Случайно в этот день мне было что показать представителю далекого тихого Дона: в два часа дня на Больших бульварах должно было состояться карнавальное шествие. По совету знакомых парижан любоваться этим зрелищем было всего удобнее, заняв столик у окна второго этажа одного из ресторанов в окрестностях Маделен.
Третья республика не забывала рецептов, завещанных ей древним Римом и первыми годами французской революции. «Хлеба и зрелищ!» – вот все, что считалось необходимым для «толпы», причем народные зрелища вроде карнавала обставлялись чуть ли не как государственное дело, в котором главную роль играл в ту пору префект полиции – очередной кумир парижан – господин Лепин.
Когда со стороны площади Конкорд появилась длинная вереница карнавальных колесниц, казалось непонятным, каким образом она могла продвигаться в веселой, шумной толпе, запрудившей к этой минуте не только тротуары, но и мостовую.
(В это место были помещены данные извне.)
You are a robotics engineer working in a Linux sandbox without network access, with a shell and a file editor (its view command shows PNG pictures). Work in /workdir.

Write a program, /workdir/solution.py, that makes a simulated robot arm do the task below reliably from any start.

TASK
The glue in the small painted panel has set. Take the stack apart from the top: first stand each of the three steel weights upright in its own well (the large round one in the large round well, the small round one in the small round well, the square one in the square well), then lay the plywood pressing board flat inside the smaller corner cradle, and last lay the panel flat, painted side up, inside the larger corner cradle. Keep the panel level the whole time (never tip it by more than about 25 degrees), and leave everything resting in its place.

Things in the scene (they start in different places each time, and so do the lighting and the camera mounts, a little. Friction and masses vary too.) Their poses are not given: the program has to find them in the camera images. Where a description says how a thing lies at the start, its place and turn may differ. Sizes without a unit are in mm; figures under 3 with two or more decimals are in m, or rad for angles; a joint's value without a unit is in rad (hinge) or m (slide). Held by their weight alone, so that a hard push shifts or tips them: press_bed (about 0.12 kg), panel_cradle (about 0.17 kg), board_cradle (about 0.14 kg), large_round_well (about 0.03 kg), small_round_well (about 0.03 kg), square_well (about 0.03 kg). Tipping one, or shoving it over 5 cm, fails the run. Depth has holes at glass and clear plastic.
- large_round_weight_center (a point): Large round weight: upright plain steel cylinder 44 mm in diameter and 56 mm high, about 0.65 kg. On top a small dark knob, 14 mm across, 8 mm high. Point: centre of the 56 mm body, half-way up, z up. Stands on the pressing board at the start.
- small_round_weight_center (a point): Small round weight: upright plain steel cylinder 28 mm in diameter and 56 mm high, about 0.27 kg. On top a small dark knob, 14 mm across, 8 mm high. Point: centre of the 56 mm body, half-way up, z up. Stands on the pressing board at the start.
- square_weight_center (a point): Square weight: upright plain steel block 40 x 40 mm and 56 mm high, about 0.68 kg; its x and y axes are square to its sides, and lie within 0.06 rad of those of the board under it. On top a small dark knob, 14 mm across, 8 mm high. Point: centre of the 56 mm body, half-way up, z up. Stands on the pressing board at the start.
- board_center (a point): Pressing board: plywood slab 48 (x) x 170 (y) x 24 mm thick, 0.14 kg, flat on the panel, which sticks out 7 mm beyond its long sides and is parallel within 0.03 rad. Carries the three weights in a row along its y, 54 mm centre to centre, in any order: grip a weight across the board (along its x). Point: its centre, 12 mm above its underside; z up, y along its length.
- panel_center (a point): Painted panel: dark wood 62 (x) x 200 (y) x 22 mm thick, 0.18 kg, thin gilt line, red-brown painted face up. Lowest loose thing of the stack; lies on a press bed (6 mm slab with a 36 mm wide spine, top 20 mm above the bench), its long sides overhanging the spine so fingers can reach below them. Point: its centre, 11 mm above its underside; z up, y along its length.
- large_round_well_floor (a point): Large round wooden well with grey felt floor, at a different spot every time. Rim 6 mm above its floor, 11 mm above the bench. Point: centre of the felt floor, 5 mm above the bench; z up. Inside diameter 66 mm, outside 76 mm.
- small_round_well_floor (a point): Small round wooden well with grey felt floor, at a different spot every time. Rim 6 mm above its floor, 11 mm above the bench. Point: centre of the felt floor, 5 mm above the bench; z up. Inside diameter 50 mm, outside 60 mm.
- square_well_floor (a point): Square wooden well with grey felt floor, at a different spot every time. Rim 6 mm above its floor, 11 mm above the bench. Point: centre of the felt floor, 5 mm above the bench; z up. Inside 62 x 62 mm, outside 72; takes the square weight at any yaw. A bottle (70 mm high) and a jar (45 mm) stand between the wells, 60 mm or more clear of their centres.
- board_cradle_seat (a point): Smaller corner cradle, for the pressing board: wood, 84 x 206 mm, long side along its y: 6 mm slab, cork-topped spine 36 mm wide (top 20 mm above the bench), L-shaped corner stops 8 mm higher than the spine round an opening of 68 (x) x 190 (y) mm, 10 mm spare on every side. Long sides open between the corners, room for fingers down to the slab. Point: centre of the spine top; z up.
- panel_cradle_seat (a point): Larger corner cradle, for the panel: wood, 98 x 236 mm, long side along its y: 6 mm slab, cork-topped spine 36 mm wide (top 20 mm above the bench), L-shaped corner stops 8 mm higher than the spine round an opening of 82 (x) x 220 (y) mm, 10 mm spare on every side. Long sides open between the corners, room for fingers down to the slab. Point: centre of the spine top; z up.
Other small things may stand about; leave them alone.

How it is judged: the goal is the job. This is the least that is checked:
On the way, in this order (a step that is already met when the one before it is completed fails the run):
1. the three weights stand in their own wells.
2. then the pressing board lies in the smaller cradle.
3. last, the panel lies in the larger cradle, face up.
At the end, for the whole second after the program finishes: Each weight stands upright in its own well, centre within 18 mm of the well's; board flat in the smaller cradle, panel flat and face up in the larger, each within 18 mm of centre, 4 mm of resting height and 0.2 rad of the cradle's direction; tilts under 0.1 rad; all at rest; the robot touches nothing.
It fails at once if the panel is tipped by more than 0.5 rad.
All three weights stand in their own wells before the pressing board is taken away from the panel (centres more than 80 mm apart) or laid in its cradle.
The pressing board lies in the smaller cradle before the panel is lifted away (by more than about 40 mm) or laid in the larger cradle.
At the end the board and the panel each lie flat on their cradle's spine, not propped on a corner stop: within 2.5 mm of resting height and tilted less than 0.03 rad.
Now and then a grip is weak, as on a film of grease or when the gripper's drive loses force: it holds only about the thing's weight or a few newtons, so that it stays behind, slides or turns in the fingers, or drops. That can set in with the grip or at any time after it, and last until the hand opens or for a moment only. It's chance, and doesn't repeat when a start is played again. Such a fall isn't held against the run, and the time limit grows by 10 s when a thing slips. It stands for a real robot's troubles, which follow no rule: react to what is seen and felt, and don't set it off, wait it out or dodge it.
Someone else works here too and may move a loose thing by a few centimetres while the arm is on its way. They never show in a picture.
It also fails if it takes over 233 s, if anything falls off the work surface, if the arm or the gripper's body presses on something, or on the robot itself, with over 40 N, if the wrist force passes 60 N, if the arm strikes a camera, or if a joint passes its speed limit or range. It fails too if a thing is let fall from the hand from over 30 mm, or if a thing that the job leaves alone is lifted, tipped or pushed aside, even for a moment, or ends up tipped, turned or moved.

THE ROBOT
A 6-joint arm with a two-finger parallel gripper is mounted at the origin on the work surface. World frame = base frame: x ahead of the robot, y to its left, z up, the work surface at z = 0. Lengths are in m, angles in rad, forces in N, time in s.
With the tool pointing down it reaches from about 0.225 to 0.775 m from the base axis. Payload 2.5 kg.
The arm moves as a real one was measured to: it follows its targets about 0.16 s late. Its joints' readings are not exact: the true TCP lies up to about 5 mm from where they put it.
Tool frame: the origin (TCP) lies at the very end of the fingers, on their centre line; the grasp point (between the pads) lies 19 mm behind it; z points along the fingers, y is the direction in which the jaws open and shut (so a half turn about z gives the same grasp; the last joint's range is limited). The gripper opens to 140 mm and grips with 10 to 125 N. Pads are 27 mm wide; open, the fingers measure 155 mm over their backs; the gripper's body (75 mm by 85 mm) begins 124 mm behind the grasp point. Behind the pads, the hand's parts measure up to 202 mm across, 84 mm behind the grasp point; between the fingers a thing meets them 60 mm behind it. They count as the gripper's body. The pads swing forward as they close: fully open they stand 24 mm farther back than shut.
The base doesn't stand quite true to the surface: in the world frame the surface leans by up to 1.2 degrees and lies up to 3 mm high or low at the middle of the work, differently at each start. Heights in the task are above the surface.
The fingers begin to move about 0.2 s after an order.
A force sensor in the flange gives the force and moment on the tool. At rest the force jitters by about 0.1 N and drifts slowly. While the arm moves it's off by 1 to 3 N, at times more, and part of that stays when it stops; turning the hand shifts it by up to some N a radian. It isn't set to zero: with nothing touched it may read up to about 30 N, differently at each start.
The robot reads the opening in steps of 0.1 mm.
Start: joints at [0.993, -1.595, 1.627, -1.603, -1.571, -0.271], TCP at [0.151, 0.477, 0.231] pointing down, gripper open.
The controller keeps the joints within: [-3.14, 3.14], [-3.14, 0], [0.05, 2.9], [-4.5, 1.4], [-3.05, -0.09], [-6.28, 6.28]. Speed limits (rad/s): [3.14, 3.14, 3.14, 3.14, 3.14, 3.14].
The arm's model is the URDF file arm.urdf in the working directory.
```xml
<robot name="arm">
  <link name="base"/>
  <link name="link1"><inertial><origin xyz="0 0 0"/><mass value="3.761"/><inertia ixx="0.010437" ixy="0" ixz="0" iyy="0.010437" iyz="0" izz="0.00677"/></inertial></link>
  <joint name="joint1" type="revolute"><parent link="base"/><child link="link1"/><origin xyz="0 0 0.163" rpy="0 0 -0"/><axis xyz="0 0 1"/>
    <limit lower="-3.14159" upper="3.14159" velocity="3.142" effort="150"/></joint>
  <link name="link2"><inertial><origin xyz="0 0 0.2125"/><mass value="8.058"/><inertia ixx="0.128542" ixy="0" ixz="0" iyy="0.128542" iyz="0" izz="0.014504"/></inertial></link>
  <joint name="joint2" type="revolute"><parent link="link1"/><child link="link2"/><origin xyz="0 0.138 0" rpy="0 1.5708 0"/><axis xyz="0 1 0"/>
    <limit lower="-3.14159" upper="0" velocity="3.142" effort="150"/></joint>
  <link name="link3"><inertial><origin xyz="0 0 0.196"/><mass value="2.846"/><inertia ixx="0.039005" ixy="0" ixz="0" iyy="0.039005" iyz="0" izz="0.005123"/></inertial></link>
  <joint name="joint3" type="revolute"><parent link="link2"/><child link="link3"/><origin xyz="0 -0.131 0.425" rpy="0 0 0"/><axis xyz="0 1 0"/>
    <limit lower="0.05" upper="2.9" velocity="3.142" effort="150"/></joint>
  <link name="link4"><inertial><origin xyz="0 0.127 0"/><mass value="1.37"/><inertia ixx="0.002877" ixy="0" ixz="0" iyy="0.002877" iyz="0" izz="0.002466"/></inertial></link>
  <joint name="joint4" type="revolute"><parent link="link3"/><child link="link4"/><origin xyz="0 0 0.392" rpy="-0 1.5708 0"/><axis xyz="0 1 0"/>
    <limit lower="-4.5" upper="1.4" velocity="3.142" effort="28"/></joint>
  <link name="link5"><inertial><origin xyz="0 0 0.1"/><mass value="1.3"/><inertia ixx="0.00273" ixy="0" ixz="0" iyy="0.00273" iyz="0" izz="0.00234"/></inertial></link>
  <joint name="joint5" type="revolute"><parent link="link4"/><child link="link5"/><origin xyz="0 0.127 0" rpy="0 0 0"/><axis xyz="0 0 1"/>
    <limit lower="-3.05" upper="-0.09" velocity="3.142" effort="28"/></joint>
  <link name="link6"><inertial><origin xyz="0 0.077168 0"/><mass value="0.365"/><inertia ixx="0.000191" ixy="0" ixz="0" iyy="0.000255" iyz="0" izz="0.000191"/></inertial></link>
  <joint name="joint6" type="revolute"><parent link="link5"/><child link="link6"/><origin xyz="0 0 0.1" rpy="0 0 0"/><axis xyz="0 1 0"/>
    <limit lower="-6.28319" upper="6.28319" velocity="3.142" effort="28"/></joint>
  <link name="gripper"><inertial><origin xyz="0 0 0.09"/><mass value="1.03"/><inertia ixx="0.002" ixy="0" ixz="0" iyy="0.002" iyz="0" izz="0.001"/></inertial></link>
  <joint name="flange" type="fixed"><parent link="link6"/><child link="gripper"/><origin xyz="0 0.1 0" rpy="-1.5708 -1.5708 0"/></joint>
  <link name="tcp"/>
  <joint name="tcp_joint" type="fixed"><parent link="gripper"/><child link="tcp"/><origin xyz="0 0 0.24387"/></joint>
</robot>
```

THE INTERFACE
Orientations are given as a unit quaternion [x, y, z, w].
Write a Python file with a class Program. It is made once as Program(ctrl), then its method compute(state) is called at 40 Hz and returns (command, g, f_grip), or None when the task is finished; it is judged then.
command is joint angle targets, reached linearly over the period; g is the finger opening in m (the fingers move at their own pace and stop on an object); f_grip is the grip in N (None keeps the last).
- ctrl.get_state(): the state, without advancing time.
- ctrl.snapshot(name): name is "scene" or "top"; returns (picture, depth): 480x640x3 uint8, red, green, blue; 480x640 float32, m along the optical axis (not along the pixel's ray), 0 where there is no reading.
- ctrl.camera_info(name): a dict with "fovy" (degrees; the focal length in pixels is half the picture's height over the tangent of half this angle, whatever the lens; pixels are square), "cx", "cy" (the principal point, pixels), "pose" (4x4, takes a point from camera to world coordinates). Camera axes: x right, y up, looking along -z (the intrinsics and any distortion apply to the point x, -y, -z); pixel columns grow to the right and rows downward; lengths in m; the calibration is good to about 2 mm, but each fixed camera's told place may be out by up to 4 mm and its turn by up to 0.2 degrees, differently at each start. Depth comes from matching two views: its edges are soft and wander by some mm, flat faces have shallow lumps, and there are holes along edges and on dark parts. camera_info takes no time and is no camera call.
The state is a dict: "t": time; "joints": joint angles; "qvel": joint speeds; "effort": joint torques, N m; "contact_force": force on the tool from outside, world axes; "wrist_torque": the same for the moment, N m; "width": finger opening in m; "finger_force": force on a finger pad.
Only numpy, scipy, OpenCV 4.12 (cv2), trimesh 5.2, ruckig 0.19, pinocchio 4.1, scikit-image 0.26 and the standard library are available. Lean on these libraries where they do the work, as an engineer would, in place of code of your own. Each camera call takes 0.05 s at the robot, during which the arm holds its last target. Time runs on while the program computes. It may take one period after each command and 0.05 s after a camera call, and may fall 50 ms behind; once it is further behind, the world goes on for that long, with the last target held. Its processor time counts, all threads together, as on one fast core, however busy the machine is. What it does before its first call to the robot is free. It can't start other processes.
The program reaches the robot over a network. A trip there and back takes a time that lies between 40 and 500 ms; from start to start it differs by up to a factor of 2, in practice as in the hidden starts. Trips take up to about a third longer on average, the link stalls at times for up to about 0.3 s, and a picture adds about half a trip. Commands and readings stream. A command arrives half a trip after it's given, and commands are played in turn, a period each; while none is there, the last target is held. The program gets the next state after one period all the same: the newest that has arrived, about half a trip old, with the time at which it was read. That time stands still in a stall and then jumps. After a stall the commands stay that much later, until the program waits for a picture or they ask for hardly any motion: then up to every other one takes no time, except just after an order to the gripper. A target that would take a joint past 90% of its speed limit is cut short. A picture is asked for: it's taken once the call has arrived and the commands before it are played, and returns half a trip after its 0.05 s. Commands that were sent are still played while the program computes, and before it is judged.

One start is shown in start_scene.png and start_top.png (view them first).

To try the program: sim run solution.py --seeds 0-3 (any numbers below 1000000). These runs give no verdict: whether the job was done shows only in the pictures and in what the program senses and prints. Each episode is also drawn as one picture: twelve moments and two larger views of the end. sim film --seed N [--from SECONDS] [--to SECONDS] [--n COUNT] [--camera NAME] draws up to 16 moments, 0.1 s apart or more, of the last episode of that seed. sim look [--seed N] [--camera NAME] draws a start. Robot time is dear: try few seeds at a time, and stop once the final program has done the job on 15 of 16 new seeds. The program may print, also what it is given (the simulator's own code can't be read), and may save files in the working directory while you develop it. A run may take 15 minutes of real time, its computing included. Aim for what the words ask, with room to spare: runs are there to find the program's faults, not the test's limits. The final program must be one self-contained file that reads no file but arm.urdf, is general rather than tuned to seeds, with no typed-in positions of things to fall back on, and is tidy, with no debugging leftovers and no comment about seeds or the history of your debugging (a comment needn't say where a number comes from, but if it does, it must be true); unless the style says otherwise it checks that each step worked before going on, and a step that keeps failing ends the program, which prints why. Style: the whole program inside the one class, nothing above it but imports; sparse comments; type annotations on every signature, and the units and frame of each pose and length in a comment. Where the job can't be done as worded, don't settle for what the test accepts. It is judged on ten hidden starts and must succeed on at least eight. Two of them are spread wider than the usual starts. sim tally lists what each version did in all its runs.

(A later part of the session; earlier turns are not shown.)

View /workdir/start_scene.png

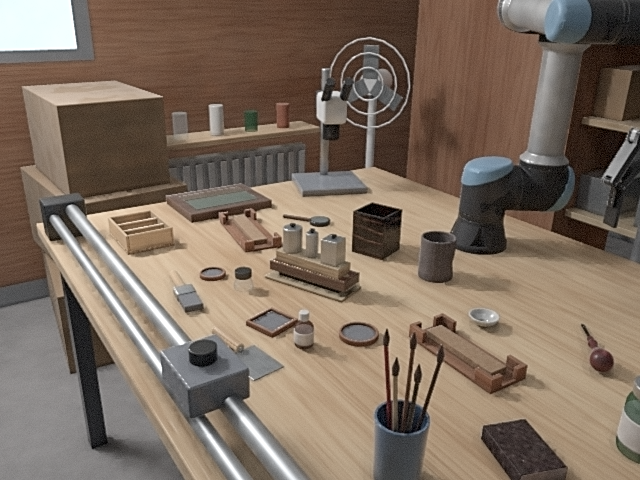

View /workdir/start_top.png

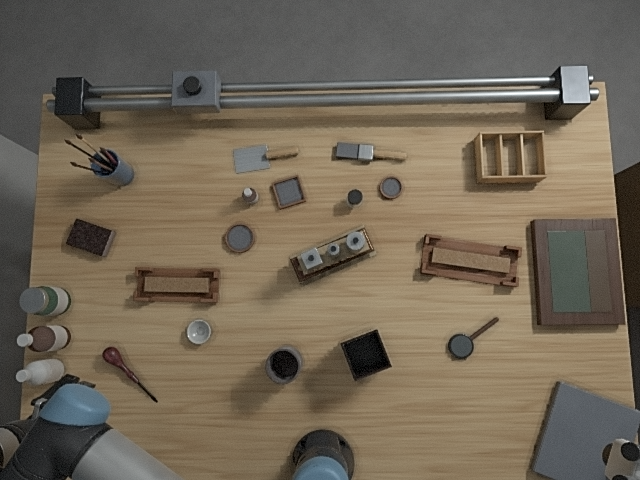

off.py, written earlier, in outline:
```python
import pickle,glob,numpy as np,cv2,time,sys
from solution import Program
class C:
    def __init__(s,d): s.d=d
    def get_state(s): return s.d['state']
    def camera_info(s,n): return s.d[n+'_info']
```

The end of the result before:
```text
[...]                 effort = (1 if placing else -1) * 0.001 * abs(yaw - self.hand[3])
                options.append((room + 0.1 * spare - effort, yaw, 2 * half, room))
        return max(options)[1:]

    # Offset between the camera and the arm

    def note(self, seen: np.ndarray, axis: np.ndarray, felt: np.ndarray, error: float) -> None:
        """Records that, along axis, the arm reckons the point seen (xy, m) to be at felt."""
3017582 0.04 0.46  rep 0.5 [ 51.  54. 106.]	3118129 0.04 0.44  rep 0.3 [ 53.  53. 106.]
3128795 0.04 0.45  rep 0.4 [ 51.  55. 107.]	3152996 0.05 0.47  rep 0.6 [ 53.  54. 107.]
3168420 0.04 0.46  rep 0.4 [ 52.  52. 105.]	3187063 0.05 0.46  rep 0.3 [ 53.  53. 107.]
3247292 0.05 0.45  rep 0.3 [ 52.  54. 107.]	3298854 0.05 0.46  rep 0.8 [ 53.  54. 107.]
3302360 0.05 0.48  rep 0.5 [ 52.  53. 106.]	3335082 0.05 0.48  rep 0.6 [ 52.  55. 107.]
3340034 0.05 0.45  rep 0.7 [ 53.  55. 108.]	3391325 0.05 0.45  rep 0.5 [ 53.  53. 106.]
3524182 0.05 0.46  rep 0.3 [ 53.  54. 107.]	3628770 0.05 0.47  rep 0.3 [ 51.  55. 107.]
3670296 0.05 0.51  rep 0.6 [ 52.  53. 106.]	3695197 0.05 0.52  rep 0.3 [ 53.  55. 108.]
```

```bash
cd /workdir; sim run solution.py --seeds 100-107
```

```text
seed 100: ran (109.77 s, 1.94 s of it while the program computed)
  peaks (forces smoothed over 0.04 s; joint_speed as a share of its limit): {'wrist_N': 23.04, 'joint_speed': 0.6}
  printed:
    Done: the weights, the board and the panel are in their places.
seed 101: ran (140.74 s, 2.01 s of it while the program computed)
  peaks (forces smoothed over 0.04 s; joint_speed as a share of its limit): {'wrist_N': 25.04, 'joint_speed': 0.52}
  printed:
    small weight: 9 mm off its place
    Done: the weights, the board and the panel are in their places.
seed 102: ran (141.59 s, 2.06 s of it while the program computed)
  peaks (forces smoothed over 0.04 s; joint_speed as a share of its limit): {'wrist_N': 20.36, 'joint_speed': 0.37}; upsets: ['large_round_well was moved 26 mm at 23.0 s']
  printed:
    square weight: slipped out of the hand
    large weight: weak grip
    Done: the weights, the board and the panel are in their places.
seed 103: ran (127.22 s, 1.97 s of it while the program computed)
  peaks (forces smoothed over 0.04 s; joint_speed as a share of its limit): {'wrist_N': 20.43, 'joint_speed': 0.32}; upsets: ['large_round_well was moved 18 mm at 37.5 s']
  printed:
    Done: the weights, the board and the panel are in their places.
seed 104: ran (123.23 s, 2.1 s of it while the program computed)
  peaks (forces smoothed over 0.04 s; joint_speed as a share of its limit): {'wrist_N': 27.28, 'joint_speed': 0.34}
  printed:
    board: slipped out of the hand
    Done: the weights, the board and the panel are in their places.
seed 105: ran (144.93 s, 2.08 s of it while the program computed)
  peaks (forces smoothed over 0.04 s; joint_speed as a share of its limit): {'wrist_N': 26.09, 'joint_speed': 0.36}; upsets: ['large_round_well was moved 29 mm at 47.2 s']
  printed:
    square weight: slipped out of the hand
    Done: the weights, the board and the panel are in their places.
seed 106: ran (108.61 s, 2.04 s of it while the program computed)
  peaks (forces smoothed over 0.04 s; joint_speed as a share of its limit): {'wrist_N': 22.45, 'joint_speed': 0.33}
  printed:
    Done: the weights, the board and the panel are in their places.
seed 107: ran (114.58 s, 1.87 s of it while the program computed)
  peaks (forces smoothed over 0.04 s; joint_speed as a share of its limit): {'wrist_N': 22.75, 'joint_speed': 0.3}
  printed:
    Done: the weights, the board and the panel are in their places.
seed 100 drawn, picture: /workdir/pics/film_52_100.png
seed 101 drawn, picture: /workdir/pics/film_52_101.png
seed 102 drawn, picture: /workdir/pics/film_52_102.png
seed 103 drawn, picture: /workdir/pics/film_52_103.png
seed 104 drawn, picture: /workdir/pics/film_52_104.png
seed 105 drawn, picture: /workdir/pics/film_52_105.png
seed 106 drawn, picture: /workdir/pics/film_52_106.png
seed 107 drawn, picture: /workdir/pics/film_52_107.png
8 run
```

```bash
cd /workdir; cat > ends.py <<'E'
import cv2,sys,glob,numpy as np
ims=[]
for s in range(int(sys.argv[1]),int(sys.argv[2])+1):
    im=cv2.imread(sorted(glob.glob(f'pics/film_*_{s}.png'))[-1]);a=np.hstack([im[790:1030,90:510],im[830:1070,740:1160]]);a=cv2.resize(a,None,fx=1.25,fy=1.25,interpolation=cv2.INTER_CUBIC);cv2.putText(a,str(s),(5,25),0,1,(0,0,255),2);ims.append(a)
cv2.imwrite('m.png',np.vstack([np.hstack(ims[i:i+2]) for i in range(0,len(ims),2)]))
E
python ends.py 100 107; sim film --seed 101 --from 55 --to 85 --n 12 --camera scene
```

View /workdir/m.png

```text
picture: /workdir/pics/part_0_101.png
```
Никто не наводил порядка, и казалось, что столкновения неизбежны. Больше всего это тревожило моего есаула: как же может обойтись дело без казаков, нагаек или по крайней мере окриков городовых: «Разойтись! Посторонись! Дай дорогу!»
Секрет скоро был открыт. Впереди процессии шел маленький человек с седенькой бородкой клином, в черном сюртуке, с трехцветной республиканской лентой через плечо. В руке он держал блестящий шелковый цилиндр и приветливо раскланивался на все стороны. Это и был Лепин.
За ним шла небольшая группа полицейских агентов в темно-синих мундирах и кепи. То и дело от нее отделялись парные дозоры, чтобы удалить тех зрителей, которые не следовали общему примеру и недостаточно быстро расчищали путь перед седеньким старичком.
– Vive Lepine! – слышались возгласы толпы. Публика, по-видимому, ценила фокус, которым префект доказывал свое могущество и бесстрашие.
Само зрелище меня разочаровало. Грубо намалеванные макеты резали глаз, привыкший уже ценить чувство меры в изяществе парижских театров и кафешантанов. Милы были только улыбающиеся молоденькие девушки: одни в белых поварских курточках и колпаках на колеснице рестораторов, другие – с веночками из роз на колесницах парижских цветочниц. Было ясно, что церемония карнавала организована синдикатами торговцев в целях нарядной рекламы. Хорошо грело весеннее солнце, ярко пестрел цветочный рынок Маделен, и весело щебетали мидинетки. Никому из пресыщенных жизнью богатых парижан не приходило в голову выходить в подобные дни на бульвары.
Через несколько дней мне пришлось узнать, что Лепин весьма заинтересовал одного из наших соотечественников, у которого возникло желание поглубже проникнуть в жизнь этого старичка.
В распорядок дня в эту пору стала входить английская мода приглашать знакомых пить чай в пять часов, и вот на одном из таких приемов в красивом дамском салоне меня вызвали по телефону из посольства и просили отправиться без промедления в префектуру полиции: надо было освободить из-под ареста одного из наших генералов.
Поднявшись по широкой и, как водится во всех французских казенных домах, мрачной и закопченной лестнице, я встретил на втором этаже полицейского чиновника, передавшего мне визитную карточку на французском языке.
Фамилию эту я часто слышал в детстве, когда отец был начальником штаба гвардейского корпуса, а Скугаревский – начальником штаба 1-й гвардейской дивизии. Через минуту в комнату вошел высокий, худой, статный старик с длинными седыми бакенбардами, довольно сурового вида. Я почтительно, сняв цилиндр, вытянулся по-военному и отрапортовал о своем служебном положении. Старик в сером неуклюжем пиджаке тоже автоматически встал «смирно», протянул руку и, насколько мог, приветливо извинился за свою оплошность.
– Простите, – сказал он, – что, будучи в отпуску, я не нанес вам визита как военному агенту.
Подобную военную вежливость молодые поколения русских офицеров давно растеряли.